Despite attempts to explain galaxy cluster dynamics without dark matter by modifying gravity, no widely accepted alternative has emerged. The quest to understand dark matter continues in astrophysics and particle physics.
The presence of dark matter in galaxy clusters is inferred from observations of their dynamics, such as the motion of galaxies within the cluster. The gravitational influence of dark matter is thought to play a significant role in explaining the observed velocities of galaxies, particularly in the outer regions of the clusters.
If we were to consider eliminating the evidence for dark matter in a galaxy cluster like the Coma Cluster, we would need to find an alternative explanation for the observed dynamics that doesn't involve dark matter. One way to do this is to modify the laws of gravity.
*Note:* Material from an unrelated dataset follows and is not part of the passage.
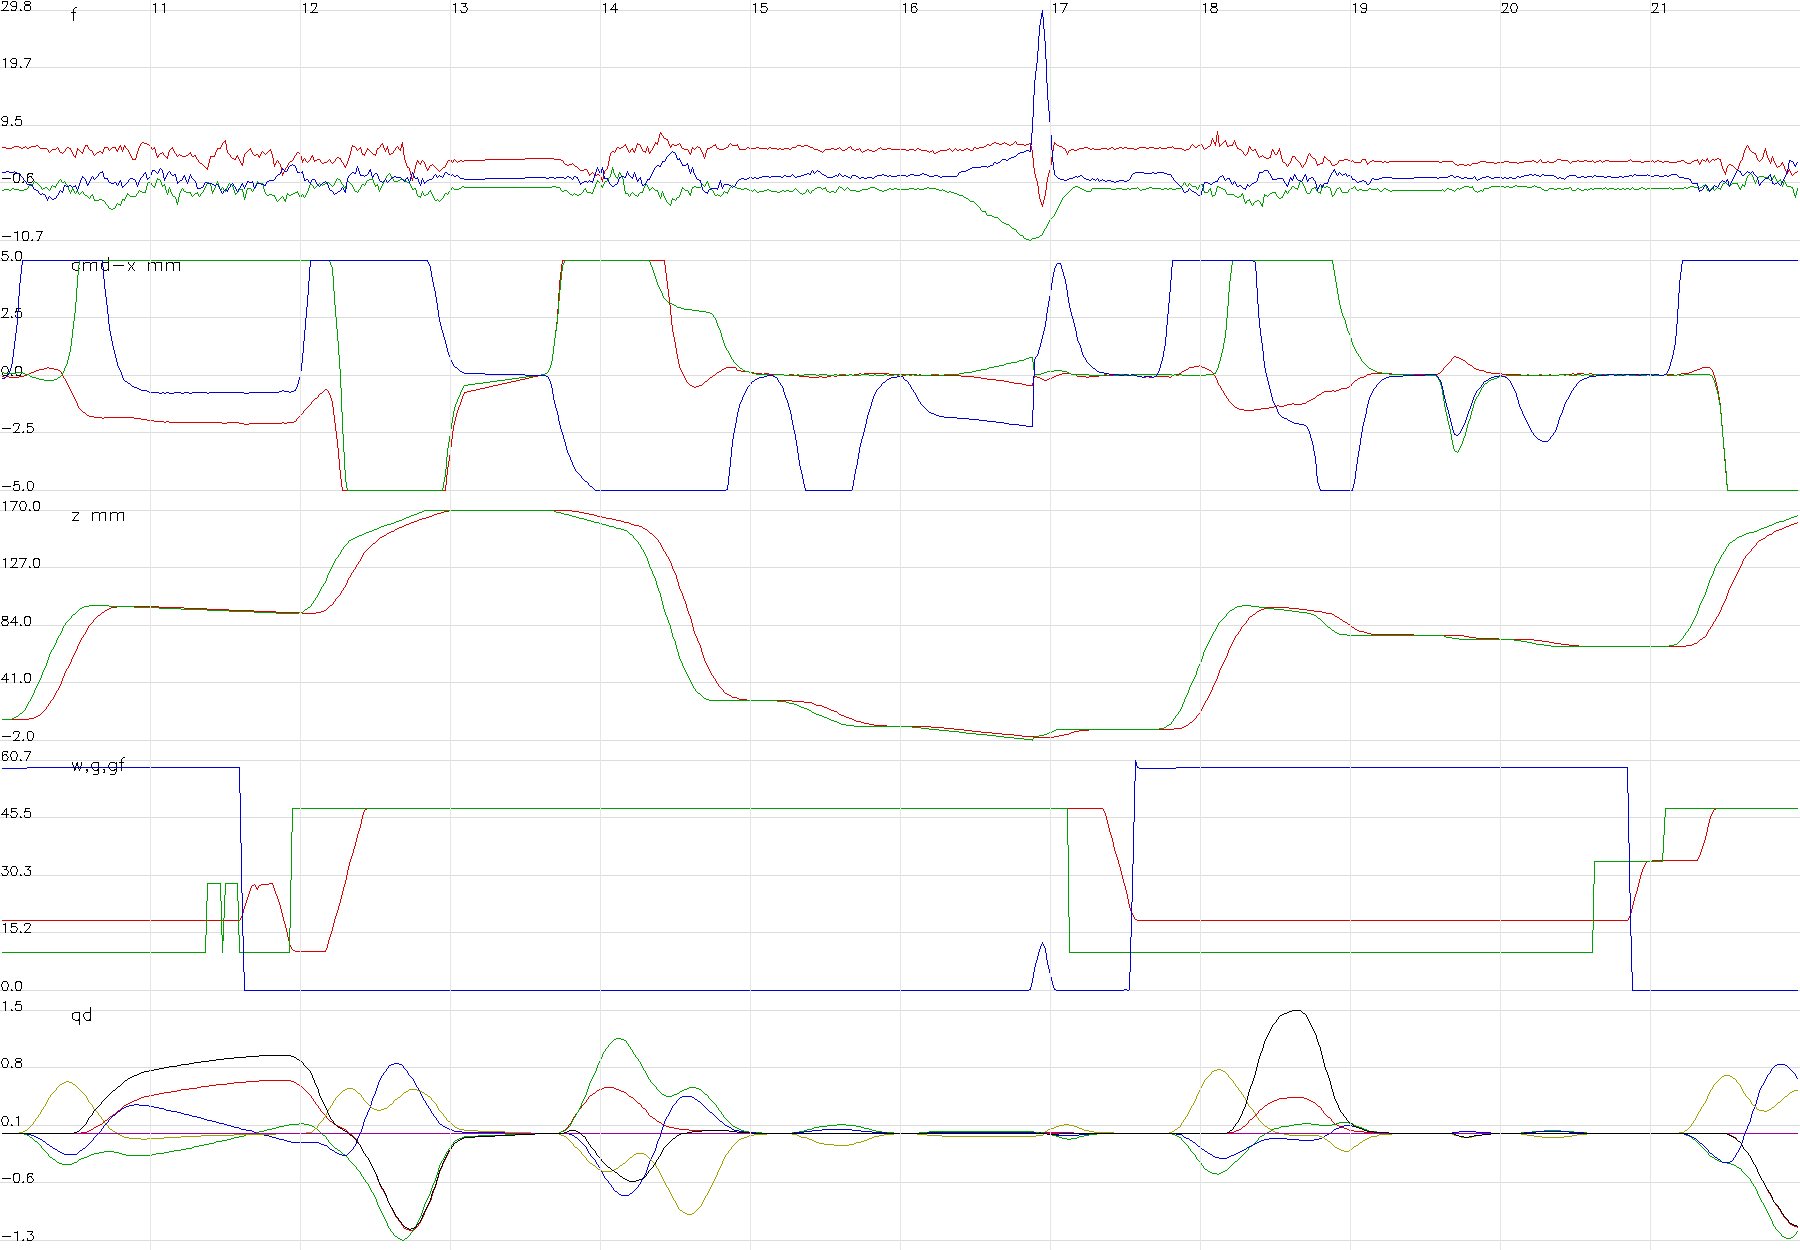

The standard model of gravity is described by Newton's law of gravitation and, on a larger scale, by Einstein's theory of general relativity. Any modification to these laws could potentially change our understanding of the dynamics of galaxy clusters.
Let's consider a hypothetical scenario where the average distance between galaxies in the Coma Cluster is changed. The gravitational force between galaxies is influenced by the masses of the galaxies involved and the distance between them. If we were to change the average distance between galaxies, we would be affecting the gravitational forces between them.
To eliminate the need for dark matter, we would need to adjust the gravitational forces in such a way that the observed dynamics of galaxies within the cluster can be explained without the need for additional unseen mass. This could potentially be achieved by modifying the laws of gravity in some manner.
However, it's important to note that any such modification would need to be consistent with a wide range of observations, not just those within the Coma Cluster. The evidence for dark matter comes from a variety of sources, including galaxy rotation curves, gravitational lensing, and the cosmic microwave background, among others.
In reality, there is currently no widely accepted alternative to dark matter that can explain all these observations without introducing some form of additional, non-baryonic matter. The quest to understand the nature of dark matter is an active area of research in astrophysics and particle physics.